Summary: Study reveals the role the VPS13C gene plays in Parkinson’s disease.
Variants of at least 20 different genes have been closely linked to the development of Parkinson’s disease, but scientists are still investigating how exactly they cause the severe and incurable motor disorder that afflicts about 1 million people in the U.S. alone.
New research by Yale researchers offers important clues. In two new papers, scientists provide insight into the function of a protein called VPS13C, one of the molecular suspects underlying Parkinson’s, a disease marked by uncontrollable movements including tremors, stiffness, and loss of balance.
“There are many roads to Rome; likewise there are many roads leading to Parkinson’s,” said Pietro De Camilli, the John Klingenstein Professor of Neuroscience and professor of cell biology at Yale and investigator for the Howard Hughes Medical Institute. “Laboratories at Yale are making progress toward elucidating some of these paths.”
De Camilli is senior author of the two new papers, which are published in the Journal of Cell Biology and Proceedings of the National Academy of Science (PNAS).
Previous studies have shown that mutations of the gene VPS13C cause rare cases of inherited Parkinson’s or an increased risk of the disease. To better understand why, De Camilli and Karin Reinisch, the David W. Wallace Professor of Cell Biology and of Molecular Biophysics and Biochemistry, have investigated the mechanisms by which these mutations lead to dysfunction on a cellular level.
In 2018 they reported that VPS13C forms a bridge between two subcellular organelles—the endoplasmic reticulum and the lysosome. The endoplasmic reticulum is the organelle that regulates the synthesis of most phospholipids, fatty molecules that are essential for building cell membranes.
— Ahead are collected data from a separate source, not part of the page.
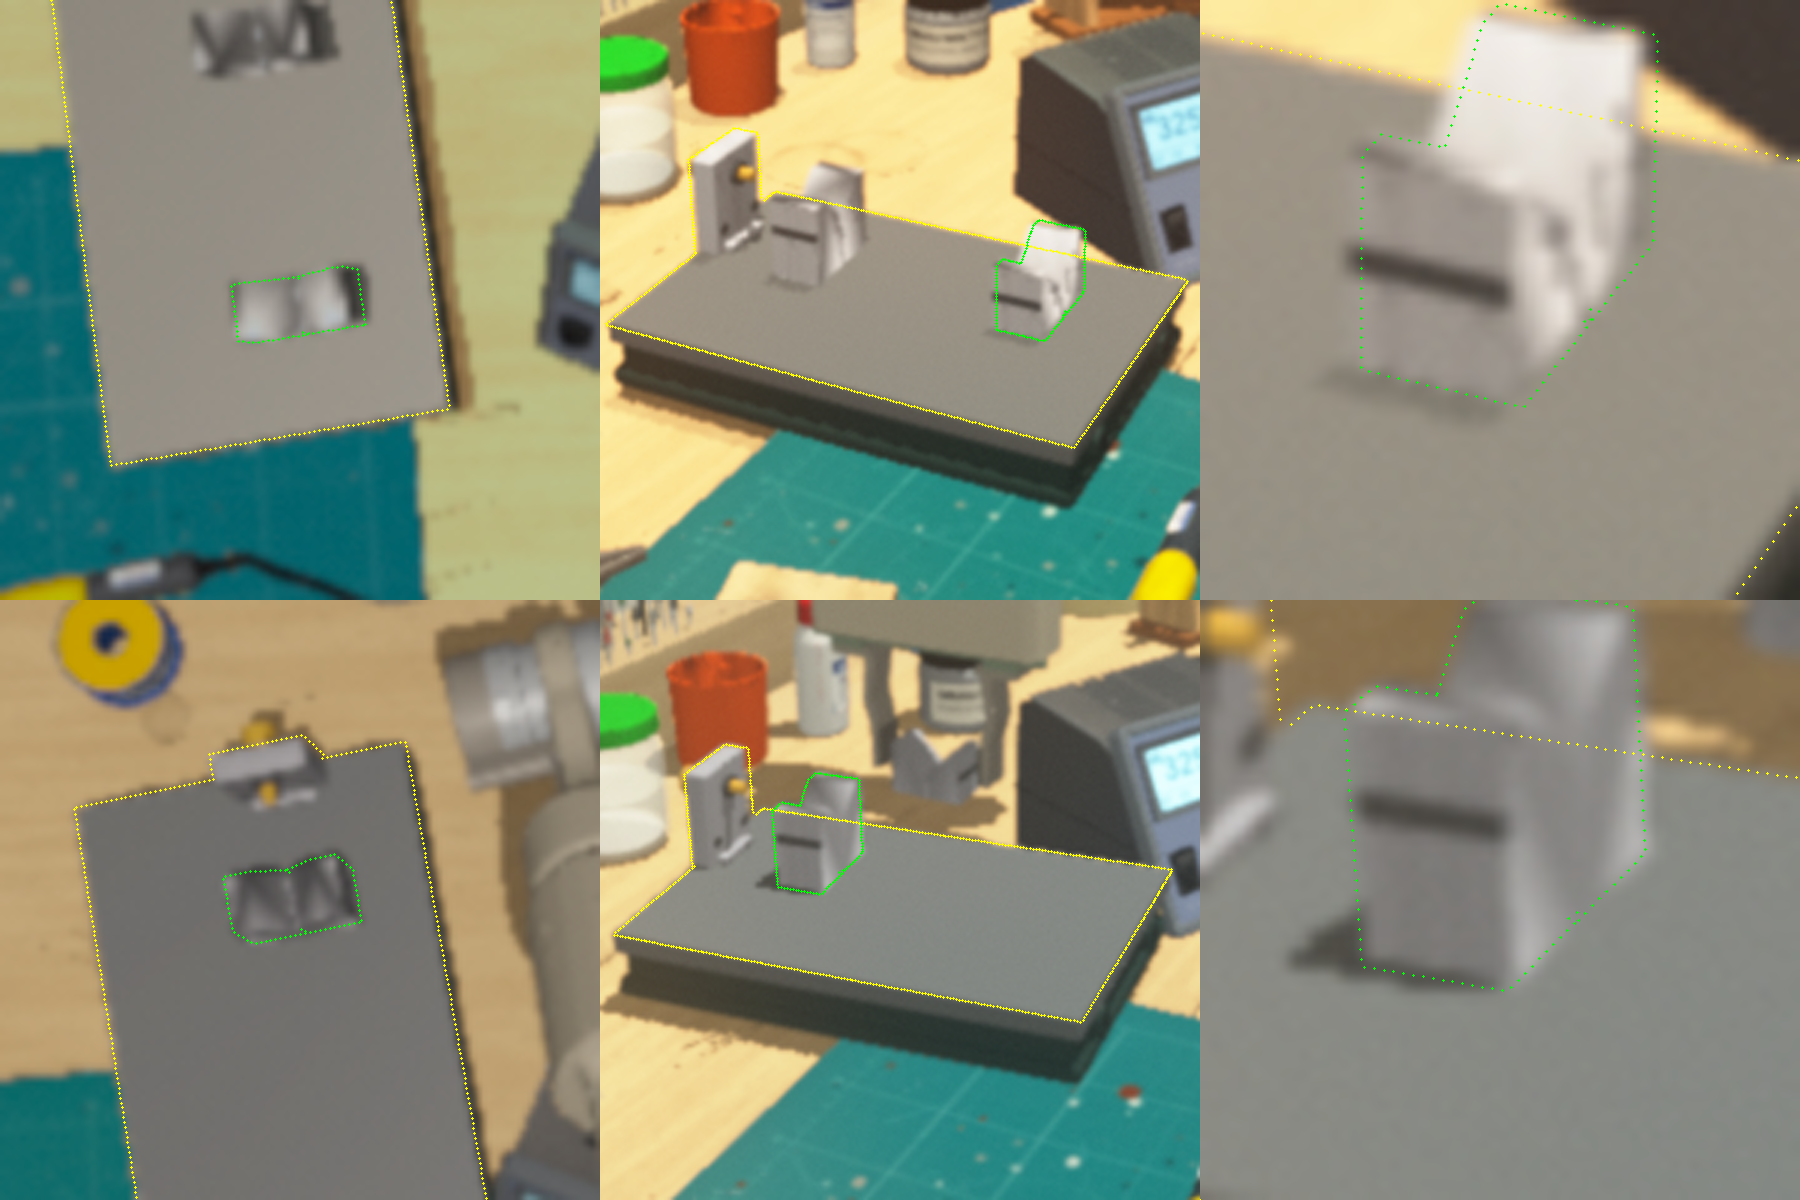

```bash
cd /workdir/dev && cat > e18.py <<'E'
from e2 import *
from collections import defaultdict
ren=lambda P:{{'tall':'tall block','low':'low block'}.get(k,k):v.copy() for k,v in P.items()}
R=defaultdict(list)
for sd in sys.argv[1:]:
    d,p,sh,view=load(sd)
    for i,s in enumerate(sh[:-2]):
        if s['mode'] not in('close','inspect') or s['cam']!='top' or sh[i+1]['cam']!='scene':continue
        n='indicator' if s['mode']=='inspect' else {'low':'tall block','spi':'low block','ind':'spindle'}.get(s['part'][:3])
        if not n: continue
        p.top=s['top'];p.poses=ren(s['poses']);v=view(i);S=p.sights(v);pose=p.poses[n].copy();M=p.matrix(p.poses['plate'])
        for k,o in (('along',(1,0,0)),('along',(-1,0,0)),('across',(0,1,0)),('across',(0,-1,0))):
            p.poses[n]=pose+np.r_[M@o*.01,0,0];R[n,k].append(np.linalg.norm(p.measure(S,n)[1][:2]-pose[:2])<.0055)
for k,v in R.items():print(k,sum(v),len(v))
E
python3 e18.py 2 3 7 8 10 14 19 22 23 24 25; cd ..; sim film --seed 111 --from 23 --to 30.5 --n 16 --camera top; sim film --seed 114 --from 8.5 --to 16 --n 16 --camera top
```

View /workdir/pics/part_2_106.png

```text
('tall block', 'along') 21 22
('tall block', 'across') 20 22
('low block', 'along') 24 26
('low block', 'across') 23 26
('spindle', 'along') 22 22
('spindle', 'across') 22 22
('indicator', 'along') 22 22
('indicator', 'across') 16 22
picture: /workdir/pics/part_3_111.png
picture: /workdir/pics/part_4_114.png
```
The lysosome acts as a cell’s digestive system. They also showed that VPS13C can transport lipids, suggesting that it may form a conduit for the traffic of lipid between these two organelles.
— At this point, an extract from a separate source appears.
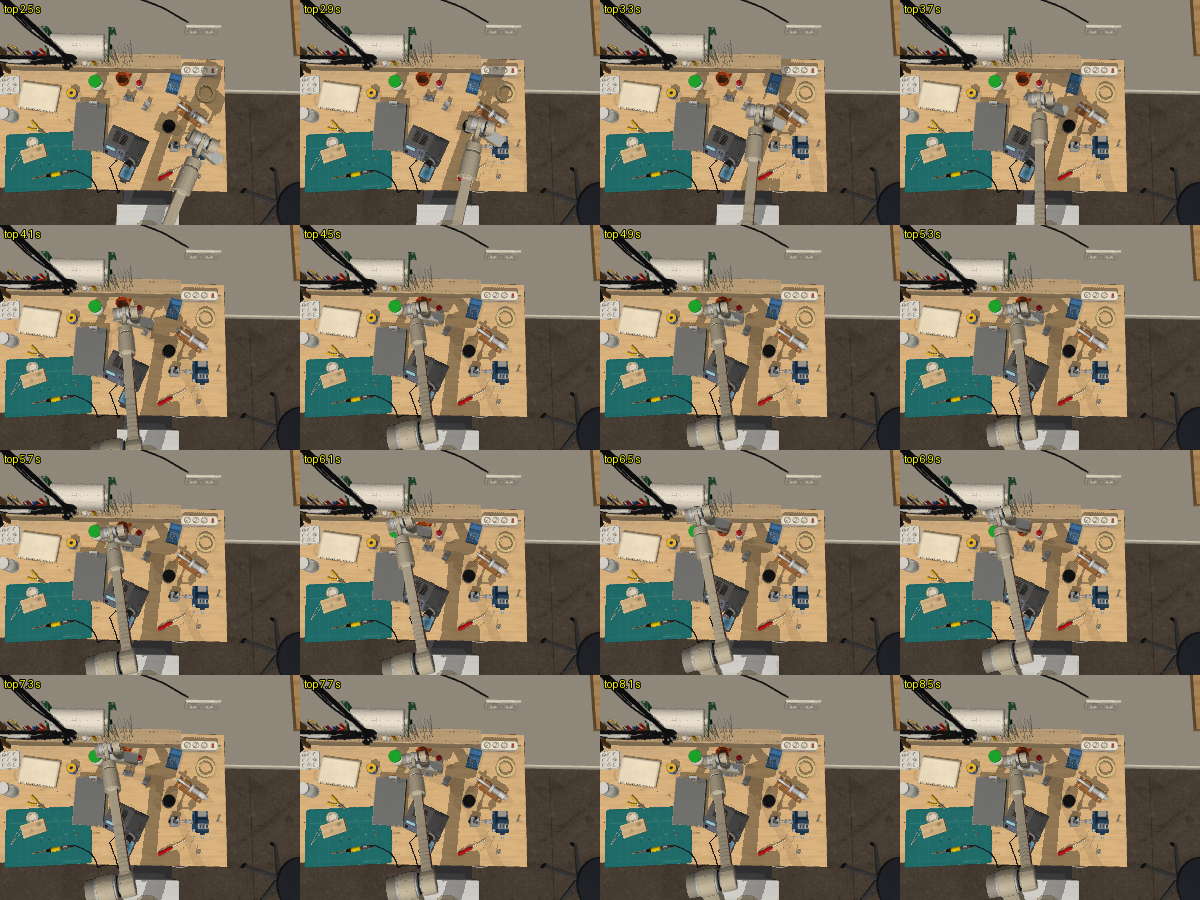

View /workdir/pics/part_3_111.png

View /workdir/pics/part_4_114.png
One of the new papers from De Camilli’s lab demonstrates that the lack of VPS13C affects the lipid composition and properties of lysosomes.
Moreover, they found that in a human cell line these perturbations activate an innate immunity. Such activation, if occurring in brain tissue, would trigger neuroinflammation, a process implicated in Parkinson’s by several recent studies.
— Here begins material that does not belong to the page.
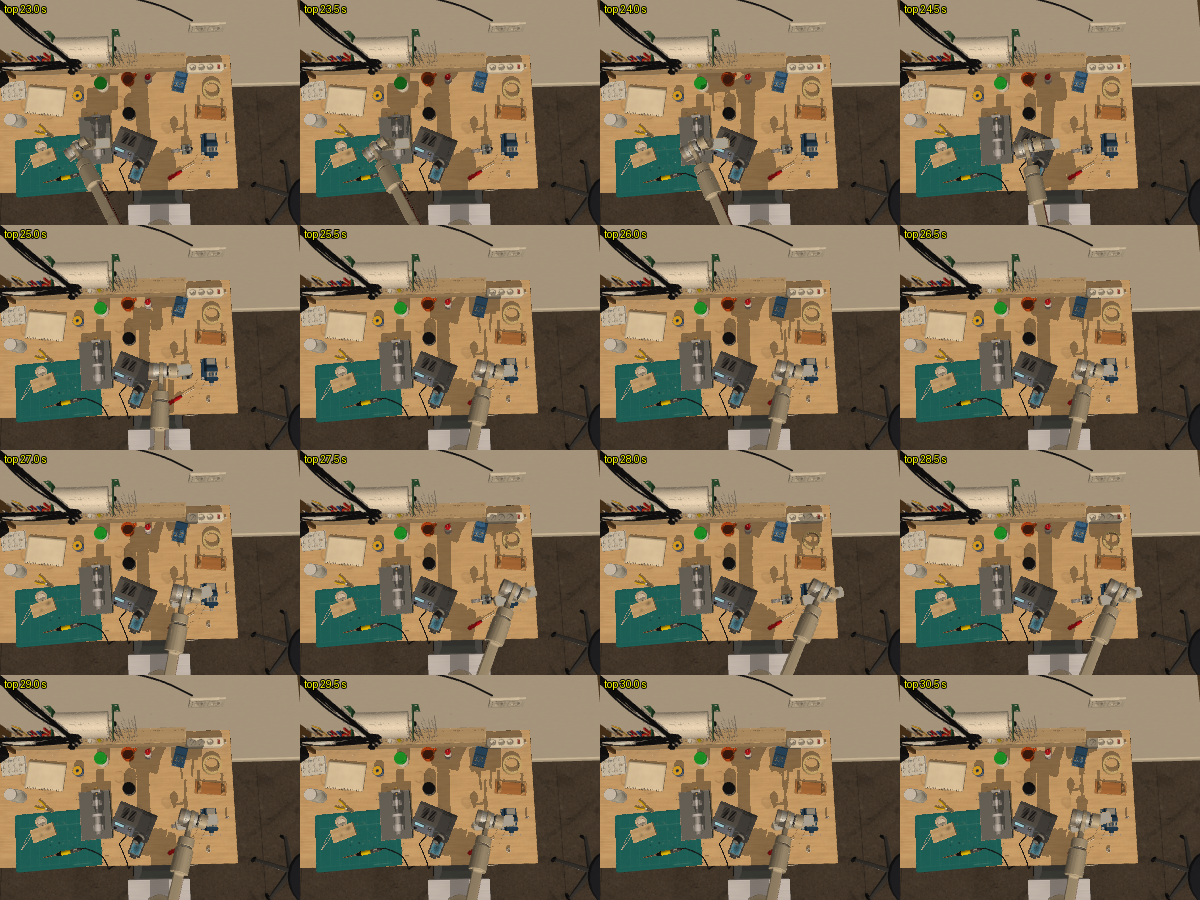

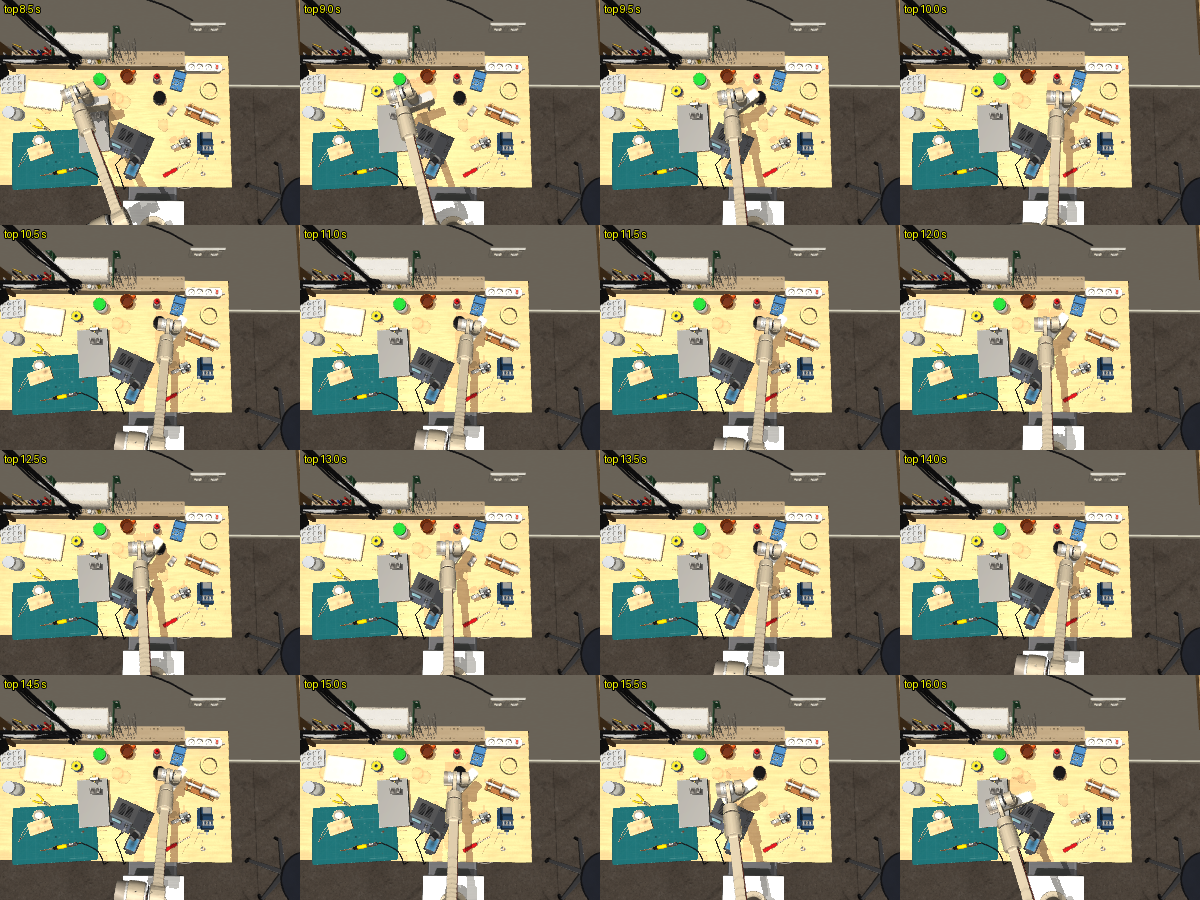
The second paper from De Camilli’s lab uses state-of-the-art cryo-electron tomography techniques to reveal the architecture of this protein in its native environment supporting a bridge model of lipid transport. Jun Liu, a professor of microbial pathogenesis at Yale, is co-corresponding author of this study.
Understanding these fine-grained molecular details will be crucial in understanding at least one of the roads that lead to Parkinson’s disease and may help identify therapeutic targets to prevent, or slow, the disease, researchers say.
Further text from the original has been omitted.